Ethics Daily.com interviews Quentin Schultze

Cliff at ethics daily.com gives a good interview of Quentin Schultze.   I latch onto a couple of the responses and ask some questions —- I know that the interview wasn’t lengthy enough to delve this deeply into speicifics,  but having read half the chapters thouroughly and scanned the points of others, I have some question as to whether Schultze has struck a balance between “informationism” and “virtuosity”;  between “cyber-utopian” and “doing the right thing”. 



On religious Web sites cultivating faith: The Web seems to be better for pointing people to faith rather than nurturing faith, which happens in local community. Many people are searching for God online, as strange as that seems. When the history of the Web is written I suspect that careful researchers will find that two major quests dominated the medium’s early years: the quest for God and the quest for sex. Both involve intimacy. G.K. Chesterton supposedly said, “The man who goes up to the brothel door and knocks is looking for God.” I think it is the anonymity of the Web that leads to the religious as well as the sexual searches. Looking for God online is much less intimidating than going through the door of a church.

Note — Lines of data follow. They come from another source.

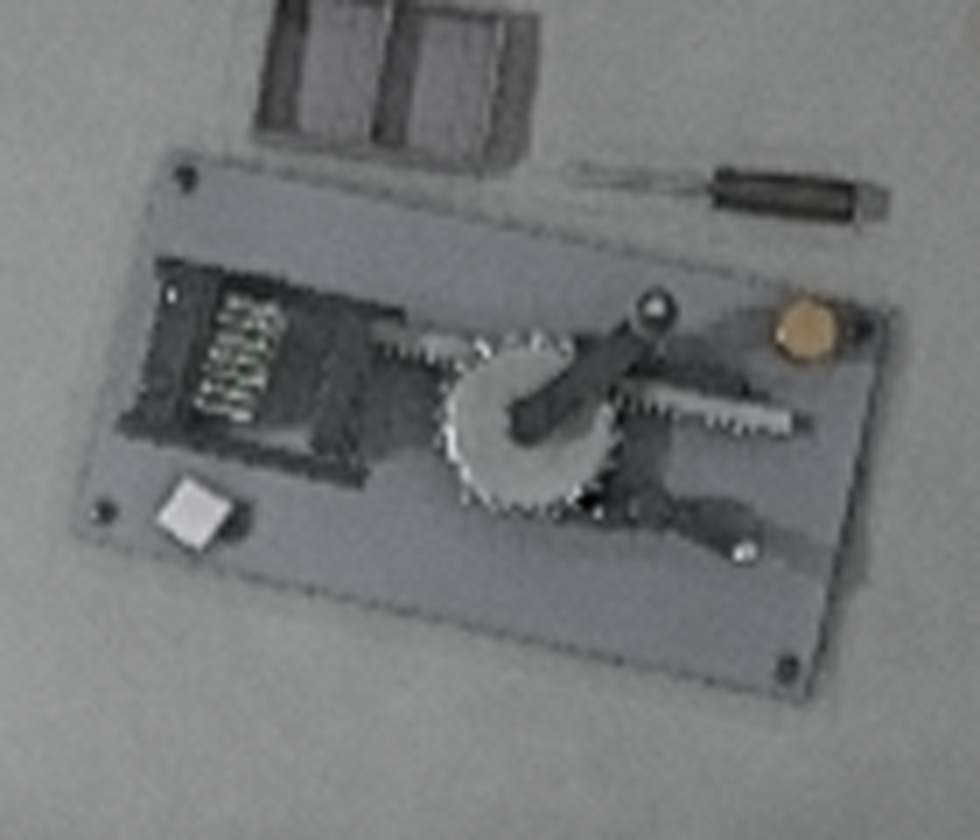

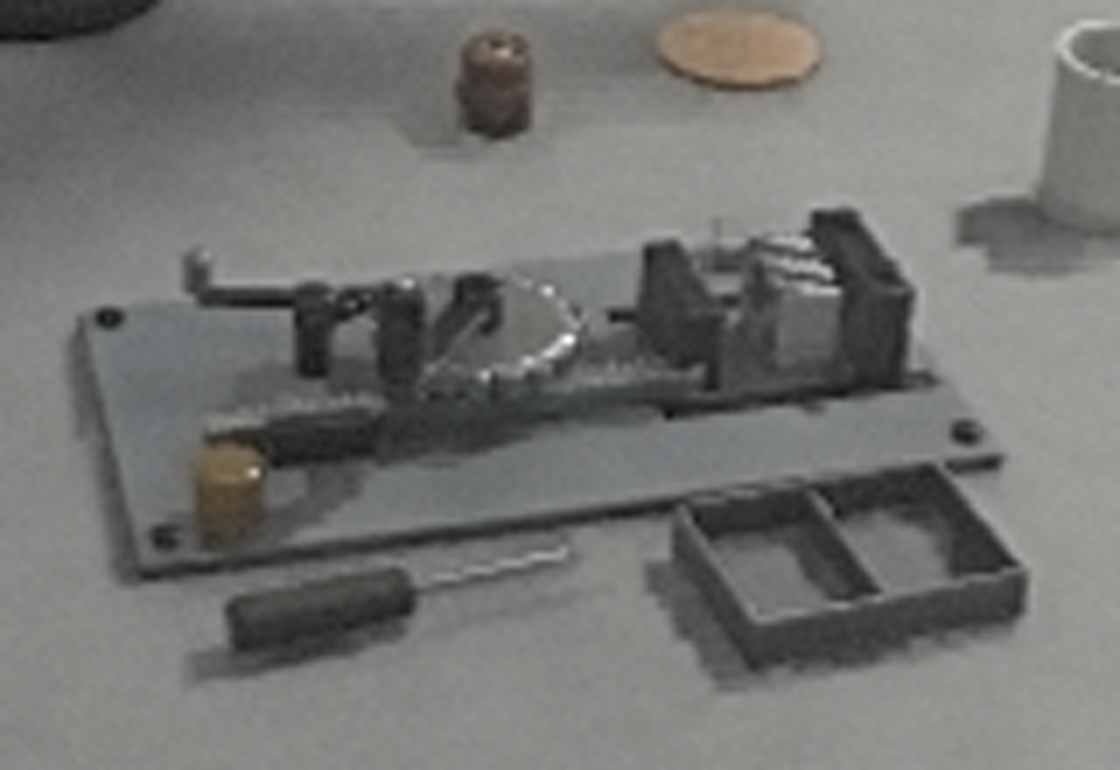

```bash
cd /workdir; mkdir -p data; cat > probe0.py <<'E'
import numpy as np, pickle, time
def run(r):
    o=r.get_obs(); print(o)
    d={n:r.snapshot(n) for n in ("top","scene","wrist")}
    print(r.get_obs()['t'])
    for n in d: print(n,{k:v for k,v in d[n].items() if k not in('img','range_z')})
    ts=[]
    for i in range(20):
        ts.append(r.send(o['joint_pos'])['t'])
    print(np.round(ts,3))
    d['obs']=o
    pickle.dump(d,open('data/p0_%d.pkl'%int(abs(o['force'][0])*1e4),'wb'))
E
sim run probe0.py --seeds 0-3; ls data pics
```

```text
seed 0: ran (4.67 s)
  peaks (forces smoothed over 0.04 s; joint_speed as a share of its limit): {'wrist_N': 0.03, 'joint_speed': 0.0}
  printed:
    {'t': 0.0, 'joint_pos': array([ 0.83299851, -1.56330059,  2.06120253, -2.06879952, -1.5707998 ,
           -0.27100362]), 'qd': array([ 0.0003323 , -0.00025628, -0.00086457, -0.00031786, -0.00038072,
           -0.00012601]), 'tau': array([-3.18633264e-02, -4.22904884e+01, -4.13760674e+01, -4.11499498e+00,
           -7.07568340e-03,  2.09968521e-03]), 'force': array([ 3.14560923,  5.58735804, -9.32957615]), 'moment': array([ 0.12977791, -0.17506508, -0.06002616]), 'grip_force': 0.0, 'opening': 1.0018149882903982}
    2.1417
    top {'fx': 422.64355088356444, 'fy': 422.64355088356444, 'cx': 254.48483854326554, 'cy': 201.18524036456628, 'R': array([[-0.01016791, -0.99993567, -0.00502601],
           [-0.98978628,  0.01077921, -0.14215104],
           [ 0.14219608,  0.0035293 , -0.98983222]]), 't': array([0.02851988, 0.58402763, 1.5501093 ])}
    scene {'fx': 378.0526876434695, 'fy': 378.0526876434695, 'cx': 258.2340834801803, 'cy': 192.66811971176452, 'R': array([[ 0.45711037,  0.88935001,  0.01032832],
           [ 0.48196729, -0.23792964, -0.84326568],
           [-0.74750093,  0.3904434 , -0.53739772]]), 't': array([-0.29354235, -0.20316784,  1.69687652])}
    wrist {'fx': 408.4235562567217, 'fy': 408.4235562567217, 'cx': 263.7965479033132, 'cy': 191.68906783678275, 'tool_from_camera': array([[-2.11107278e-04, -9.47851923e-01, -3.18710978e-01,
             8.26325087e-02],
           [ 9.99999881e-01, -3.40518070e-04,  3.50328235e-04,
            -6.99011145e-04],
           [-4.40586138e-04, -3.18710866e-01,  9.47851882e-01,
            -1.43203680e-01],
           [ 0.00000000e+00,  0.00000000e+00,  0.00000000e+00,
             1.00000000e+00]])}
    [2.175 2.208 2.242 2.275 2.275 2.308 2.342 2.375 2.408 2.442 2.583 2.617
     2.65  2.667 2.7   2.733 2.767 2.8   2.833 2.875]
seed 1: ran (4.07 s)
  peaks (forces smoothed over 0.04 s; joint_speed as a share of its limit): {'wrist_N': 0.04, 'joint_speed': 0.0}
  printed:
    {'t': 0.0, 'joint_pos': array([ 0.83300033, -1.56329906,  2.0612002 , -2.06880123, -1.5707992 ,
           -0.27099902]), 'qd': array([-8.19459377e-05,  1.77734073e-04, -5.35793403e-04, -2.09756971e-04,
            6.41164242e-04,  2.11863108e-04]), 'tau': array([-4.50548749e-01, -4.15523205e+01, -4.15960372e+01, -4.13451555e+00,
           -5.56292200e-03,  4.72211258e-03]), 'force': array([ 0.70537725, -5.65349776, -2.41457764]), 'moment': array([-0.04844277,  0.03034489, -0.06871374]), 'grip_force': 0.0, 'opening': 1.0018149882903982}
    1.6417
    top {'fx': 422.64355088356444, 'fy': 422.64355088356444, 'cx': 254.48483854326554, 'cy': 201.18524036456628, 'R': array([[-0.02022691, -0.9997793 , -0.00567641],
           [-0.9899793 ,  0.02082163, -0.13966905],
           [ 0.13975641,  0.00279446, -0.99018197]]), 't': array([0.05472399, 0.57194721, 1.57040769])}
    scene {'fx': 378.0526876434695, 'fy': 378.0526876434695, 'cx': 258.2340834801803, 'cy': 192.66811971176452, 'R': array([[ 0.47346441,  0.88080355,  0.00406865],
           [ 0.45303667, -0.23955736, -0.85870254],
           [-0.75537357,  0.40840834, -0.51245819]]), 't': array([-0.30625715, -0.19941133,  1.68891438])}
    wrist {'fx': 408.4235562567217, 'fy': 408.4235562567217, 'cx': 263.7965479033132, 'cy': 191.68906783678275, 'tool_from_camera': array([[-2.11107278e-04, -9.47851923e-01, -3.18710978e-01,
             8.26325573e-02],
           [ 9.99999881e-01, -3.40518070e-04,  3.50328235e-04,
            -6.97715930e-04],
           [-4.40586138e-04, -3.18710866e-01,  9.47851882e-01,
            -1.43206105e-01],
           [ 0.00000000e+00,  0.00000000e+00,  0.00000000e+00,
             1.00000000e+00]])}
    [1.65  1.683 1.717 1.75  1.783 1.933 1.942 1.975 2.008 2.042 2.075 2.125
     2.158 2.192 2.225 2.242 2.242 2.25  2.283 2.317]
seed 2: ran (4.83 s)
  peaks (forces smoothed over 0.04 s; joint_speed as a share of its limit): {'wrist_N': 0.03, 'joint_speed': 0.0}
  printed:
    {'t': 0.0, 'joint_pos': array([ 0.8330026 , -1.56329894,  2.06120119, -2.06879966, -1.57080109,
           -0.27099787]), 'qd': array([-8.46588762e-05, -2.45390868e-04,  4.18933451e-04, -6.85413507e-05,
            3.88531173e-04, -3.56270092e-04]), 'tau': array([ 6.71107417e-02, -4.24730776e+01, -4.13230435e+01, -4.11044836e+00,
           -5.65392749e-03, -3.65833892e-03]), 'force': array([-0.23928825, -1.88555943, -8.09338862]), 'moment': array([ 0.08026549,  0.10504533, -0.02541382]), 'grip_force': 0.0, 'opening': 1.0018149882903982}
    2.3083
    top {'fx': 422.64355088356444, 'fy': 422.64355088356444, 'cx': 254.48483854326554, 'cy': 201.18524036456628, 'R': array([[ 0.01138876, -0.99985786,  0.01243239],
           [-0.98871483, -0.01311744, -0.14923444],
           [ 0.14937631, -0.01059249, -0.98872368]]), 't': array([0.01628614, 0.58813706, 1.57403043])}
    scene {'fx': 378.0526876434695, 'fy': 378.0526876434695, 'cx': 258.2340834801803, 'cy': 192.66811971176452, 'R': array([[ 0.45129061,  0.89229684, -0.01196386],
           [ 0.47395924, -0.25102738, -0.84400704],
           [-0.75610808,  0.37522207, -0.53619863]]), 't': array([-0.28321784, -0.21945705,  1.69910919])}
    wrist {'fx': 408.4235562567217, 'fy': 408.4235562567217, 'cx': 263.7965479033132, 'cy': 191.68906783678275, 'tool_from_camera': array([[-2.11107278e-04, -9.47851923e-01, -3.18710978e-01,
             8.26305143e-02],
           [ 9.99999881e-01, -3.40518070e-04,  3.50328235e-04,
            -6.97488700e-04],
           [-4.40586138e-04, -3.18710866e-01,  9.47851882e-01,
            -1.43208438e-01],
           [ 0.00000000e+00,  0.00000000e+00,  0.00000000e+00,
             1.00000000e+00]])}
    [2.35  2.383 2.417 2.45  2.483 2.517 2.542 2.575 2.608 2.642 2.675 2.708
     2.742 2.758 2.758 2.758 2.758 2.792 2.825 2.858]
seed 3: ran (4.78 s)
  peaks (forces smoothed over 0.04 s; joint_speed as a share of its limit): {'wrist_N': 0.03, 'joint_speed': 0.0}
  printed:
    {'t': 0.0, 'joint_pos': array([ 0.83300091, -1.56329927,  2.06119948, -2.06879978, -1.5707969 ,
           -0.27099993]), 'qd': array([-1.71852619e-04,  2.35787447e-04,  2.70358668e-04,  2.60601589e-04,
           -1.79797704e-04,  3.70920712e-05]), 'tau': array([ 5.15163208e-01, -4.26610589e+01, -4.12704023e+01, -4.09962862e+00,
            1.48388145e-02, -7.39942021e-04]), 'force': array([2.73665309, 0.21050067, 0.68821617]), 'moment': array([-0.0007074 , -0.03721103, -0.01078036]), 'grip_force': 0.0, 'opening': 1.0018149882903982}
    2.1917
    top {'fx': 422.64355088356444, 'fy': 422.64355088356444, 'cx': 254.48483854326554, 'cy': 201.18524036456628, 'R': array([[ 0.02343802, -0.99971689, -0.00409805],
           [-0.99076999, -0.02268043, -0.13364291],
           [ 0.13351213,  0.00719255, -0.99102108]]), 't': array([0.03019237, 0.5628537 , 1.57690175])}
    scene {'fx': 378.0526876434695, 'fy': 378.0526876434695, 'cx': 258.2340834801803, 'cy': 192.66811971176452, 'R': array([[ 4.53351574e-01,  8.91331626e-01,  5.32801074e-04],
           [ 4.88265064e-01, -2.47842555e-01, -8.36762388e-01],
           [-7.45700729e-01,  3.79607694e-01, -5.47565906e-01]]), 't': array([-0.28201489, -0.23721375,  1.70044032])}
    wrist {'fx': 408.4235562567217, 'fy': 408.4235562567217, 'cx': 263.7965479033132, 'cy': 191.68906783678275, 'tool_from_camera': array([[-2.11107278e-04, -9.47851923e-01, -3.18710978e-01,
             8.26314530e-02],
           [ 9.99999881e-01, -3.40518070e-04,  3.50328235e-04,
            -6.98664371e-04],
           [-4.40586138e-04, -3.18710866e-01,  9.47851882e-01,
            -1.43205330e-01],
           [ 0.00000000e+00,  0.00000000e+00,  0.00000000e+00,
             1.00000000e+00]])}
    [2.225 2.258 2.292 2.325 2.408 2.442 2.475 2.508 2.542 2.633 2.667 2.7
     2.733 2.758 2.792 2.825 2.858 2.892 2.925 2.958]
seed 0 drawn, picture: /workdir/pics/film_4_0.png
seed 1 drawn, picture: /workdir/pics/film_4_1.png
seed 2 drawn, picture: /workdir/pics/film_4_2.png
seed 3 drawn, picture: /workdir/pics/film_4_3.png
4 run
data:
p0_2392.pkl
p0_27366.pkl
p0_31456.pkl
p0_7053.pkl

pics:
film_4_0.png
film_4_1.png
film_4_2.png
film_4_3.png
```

On community in cyberspace: The richest forms of human community will never exist “online,” only in person. Imagine a church community that “lives” only on the Web or via email. Once someone sent me an email to find out how to do the sacraments online. Can you imagine that? Real community, whether religious or not, exists in geographic proximity and is nurtured in relationships, which enable us to see and touch one another. The “passing of the peace” is a venerable Christian tradition in this regard.